Tombouctou célèbre le premier anniversaire de la "Flamme de la Paix"

Tombouctou en liesse a célébré jeudi 27 mars le premier anniversaire de la "Flamme de la Paix", qui avait officiellement marqué, il y a un an, la fin de quatre ans d'une sanglante rébellion touarègue et arabe dans le nord du pays.
"La Flamme de la Paix est un message d'espoir", a déclaré à cette occasion le Premier ministre, M. Ibrahim Boubacar Keita, en présence de délégations étrangères, notamment algérienne et libérienne.
"La priorité pour les pays africains doit être désormais le développement", a t il ajouté en présidant cette cérémonie qui s'inscrit dans le cadre d'une semaine de la Paix au Mali du 24 au 28 mars et à laquelle a pris part à Bamako le président ivoirien Henry Konan Bédié.
Le président ivoirien a salué la fin de la rébellion touarègue comme "la réconciliation du Mali avec lui-même", en estimant que cela constitue à ses yeux "le meilleur gage de succès pour l'avènement d'une société nouvelle".
M. Bédié a déclaré apporter "un message de soutien au Mali en réconciliation" et a affirmé que les liens qui unissent son pays au Mali "sont indissolubles comme des liens de sang".
De son côté, le président malien Alpha Oumar Konaré a réaffirmé la détermination de son gouvernement de poursuivre les efforts en faveur de la réintégration socio-économique des ex-combattants touaregs des Mouvements et fronts unifiés de l'Azawad (MFUA) et noirs sédentaires du Mouvement d'auto-défense Ghanda-Koy.
"La Flamme de la Paix" avait été marquée symboliquement il y a un an par la destruction par le feu de plus de 3.000 armes de guerre remises volontairement par les combattants touaregs et arabes et par la dissolution des mouvements rebelles.
"La paix est aujourd'hui définitive, même s'il existe encore un terrorisme résiduel comme partout dans le monde", a confié un ancien chef rebelle, faisant allusion à divers vols de véhicules qui ont eu lieu ces derniers mois dans le nord du pays.
De nombreux micro-projets, notamment agricoles, sont actuellement mis en œuvre par le PAREN (Programme malien d'appui à la réinsertion des ex-rebelles) avec l'aide du PNUD et de nombreuses ONG, pour aider à l'installation des anciens combattants.
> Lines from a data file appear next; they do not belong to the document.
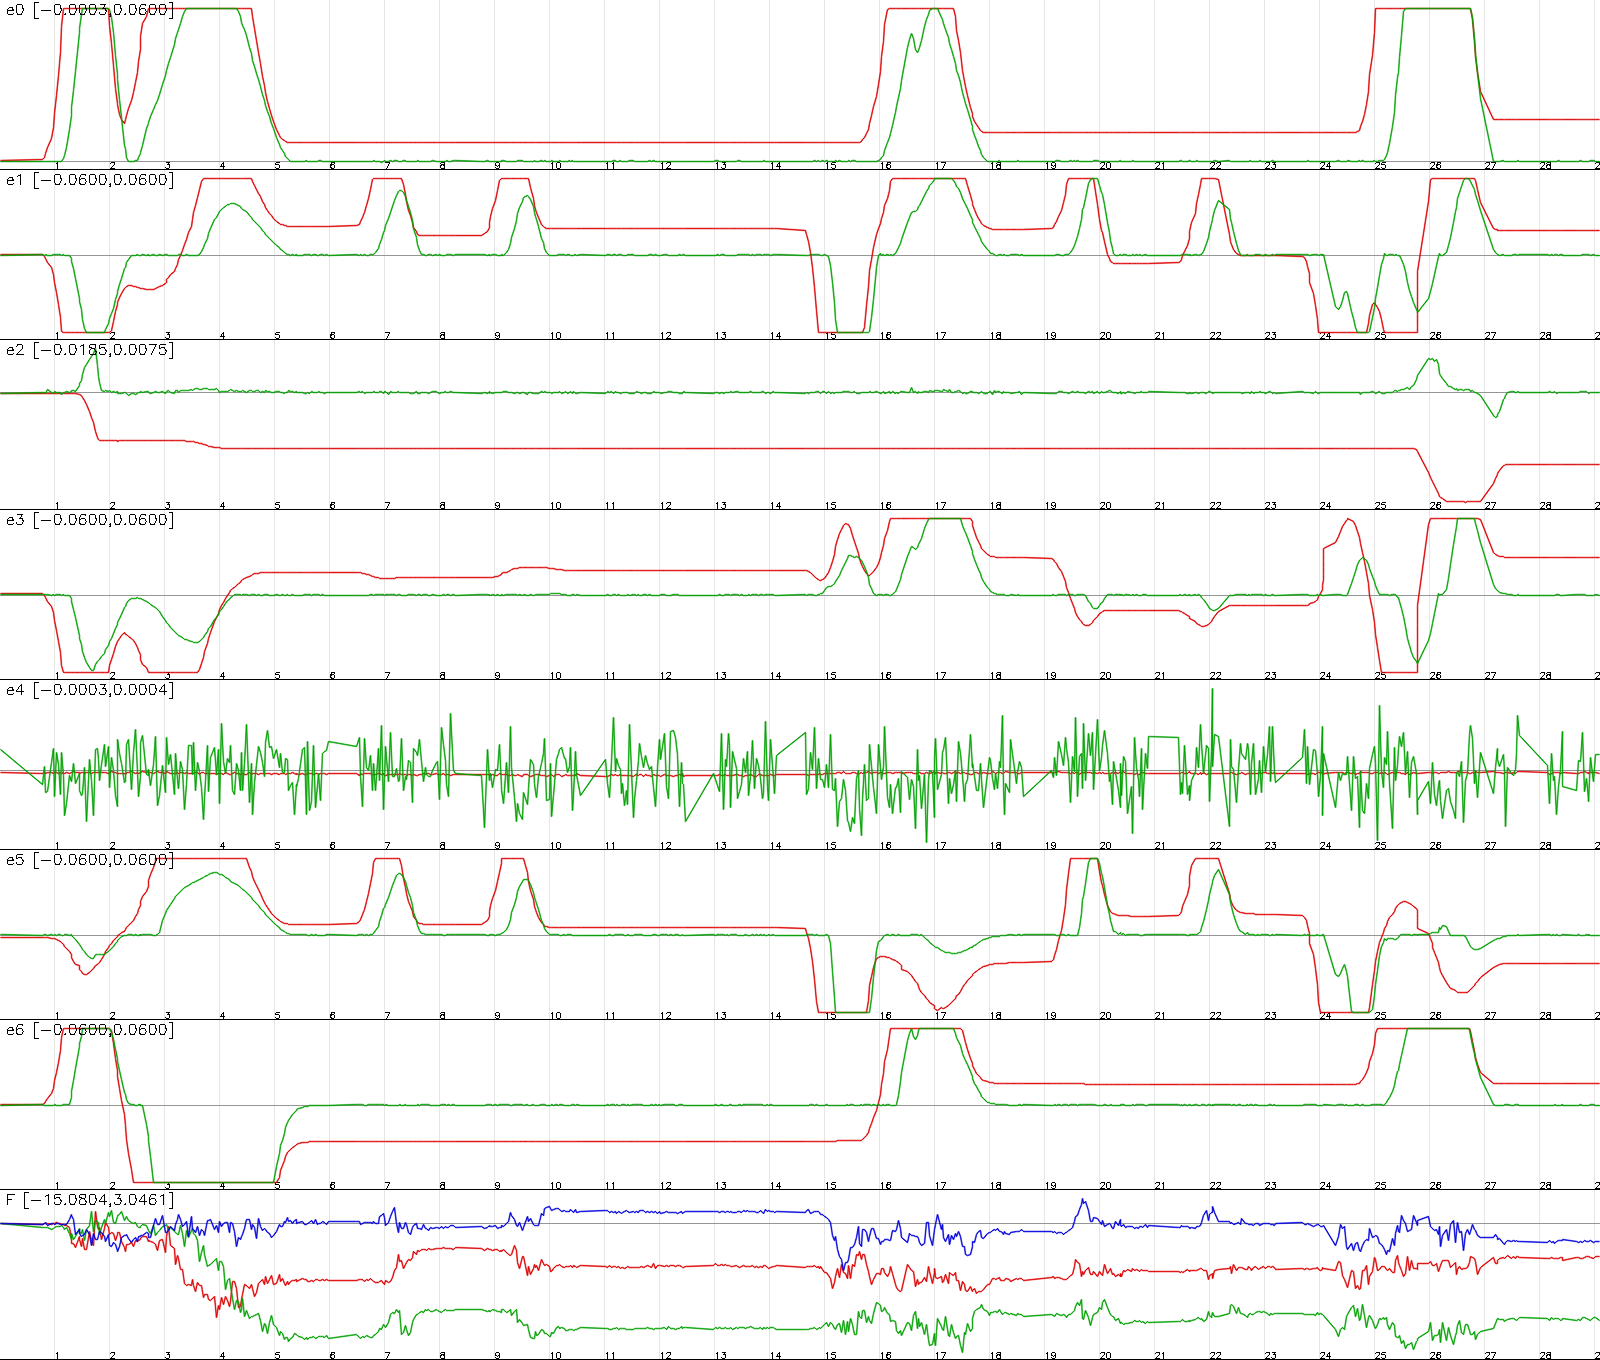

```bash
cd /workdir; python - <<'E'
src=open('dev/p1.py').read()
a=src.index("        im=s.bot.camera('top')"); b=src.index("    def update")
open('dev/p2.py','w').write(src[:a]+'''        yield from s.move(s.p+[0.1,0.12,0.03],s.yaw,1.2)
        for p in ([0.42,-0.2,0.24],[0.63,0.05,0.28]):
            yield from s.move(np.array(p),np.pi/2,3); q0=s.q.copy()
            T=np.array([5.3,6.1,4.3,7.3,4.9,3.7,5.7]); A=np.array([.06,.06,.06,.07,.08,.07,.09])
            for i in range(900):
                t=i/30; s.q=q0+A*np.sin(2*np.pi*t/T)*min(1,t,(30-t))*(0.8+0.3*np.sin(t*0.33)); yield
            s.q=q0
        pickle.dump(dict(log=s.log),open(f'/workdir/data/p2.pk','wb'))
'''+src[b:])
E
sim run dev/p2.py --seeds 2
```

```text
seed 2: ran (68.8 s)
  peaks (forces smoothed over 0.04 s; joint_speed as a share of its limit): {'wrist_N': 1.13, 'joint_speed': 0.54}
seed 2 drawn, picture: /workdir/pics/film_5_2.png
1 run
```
Législatives les 6 et 20 juillet 1997

Les élections législatives, dont le premier tour du 13 avril avait été annulé par la Cour constitutionnelle en raison de sa mauvaise organisation, auront lieu les 6 et 20 juillet pour les premier et second tour. La campagne électorale pour le premier tour sera ouverte du 15 juin au 4 juillet et celle du second tour du 11 au 18 juillet.
Le collectif des 21 partis d'opposition a ausitôt contesté la légitimité de la poursuite du processus électoral après l'annonce de ces nouvelles dates.
Me Tall a de son côté porté plainte contre X à la suite d'un attentat le visant. Des cocktails molotovs avaient été lancés dans la nuit du 12 au 13 mai contre son étude, provoquant des dégâts matériels importants mais sans faire de victimes.
Leur demande rejoint celle de l'opposition qui souhaite l'organisation d'un referendum visant à prolonger d'un an le mandat présidentiel et la mise en place d'un gouvernement d'union nationale regroupant tous les partis.
Regroupée dans un collectif d'une vingtaine de partis, qui ont réalisé, le 13 avril, un score très faible au premier tour des législatives, l'opposition réclame la suspension du processus électoral, la dissolution de la CENI et la démission du gouvernement. Le premier tour avait été annulé le 25 avril par la Cour constitutionnelle en raison de "graves irrégularités".
Ce collectif a réaffirmé son intention de ne pas participer à l'élection présidentielle, estimant que cette élection serait "bâclée".

32 partis en course

32 partis politiques et 24 personnalités indépendantes ont fait acte de candidature aux législatives qui auront lieu le 13 avril.
Le président de la Commission électorale nationale indépendante malienne (CENI) a déclaré que les préparatifs des législatives étaient terminés et que tout était "fin prêt".
Me Kassoum Tapo a affirmé que tout le matériel électoral (cartes d'électeurs, bulletins de vote, urnes) est désormais disponible et que 500 observateurs nationaux ont été formés pour la supervision du scrutin.
Parmi les mesures anti-fraudes prises figurent l'institution de cartes d'électeurs de couleurs différentes dans les six communes de Bamako et l'installation d'urnes transparentes.
Par ailleurs, a ajouté M. Tapo, les listes électorales, qui ont fait l'objet de contestation de la part du parti de l'opposition, le Rassemblement des Forces patriotiques (RFP), sont actuellement contrôlées par les représentants des partis politiques.
Pourtant, le RFP a introduit deux recours devant la Cour constitutionnelle pour demander l'invalidation du décret de convocation du collège électoral pour les législatives du 13 avril.
Le gouvernement a, selon le parti, violé l'article 42 de la constitution en fixant le premier tour des législatives au 13 avril. Selon cet article, en cas de dissolution de l'Assemblée nationale (effective depuis le 3 mars) ,"les élections ont lieu 21 jours au moins et 40 jours au plus après la dissolution. Le premier tour devrait avoir lieu le 12 avril, le 13 avril correspondant au 42e jour", a ajouté M. Moustapha Traoré du RFP.
Le second recours porte sur le "non respect des prescriptions relatives aux listes électorales". Celles-ci n'ont pas été révisées depuis cinq ans, contrairement aux dispositions de la loi électorale.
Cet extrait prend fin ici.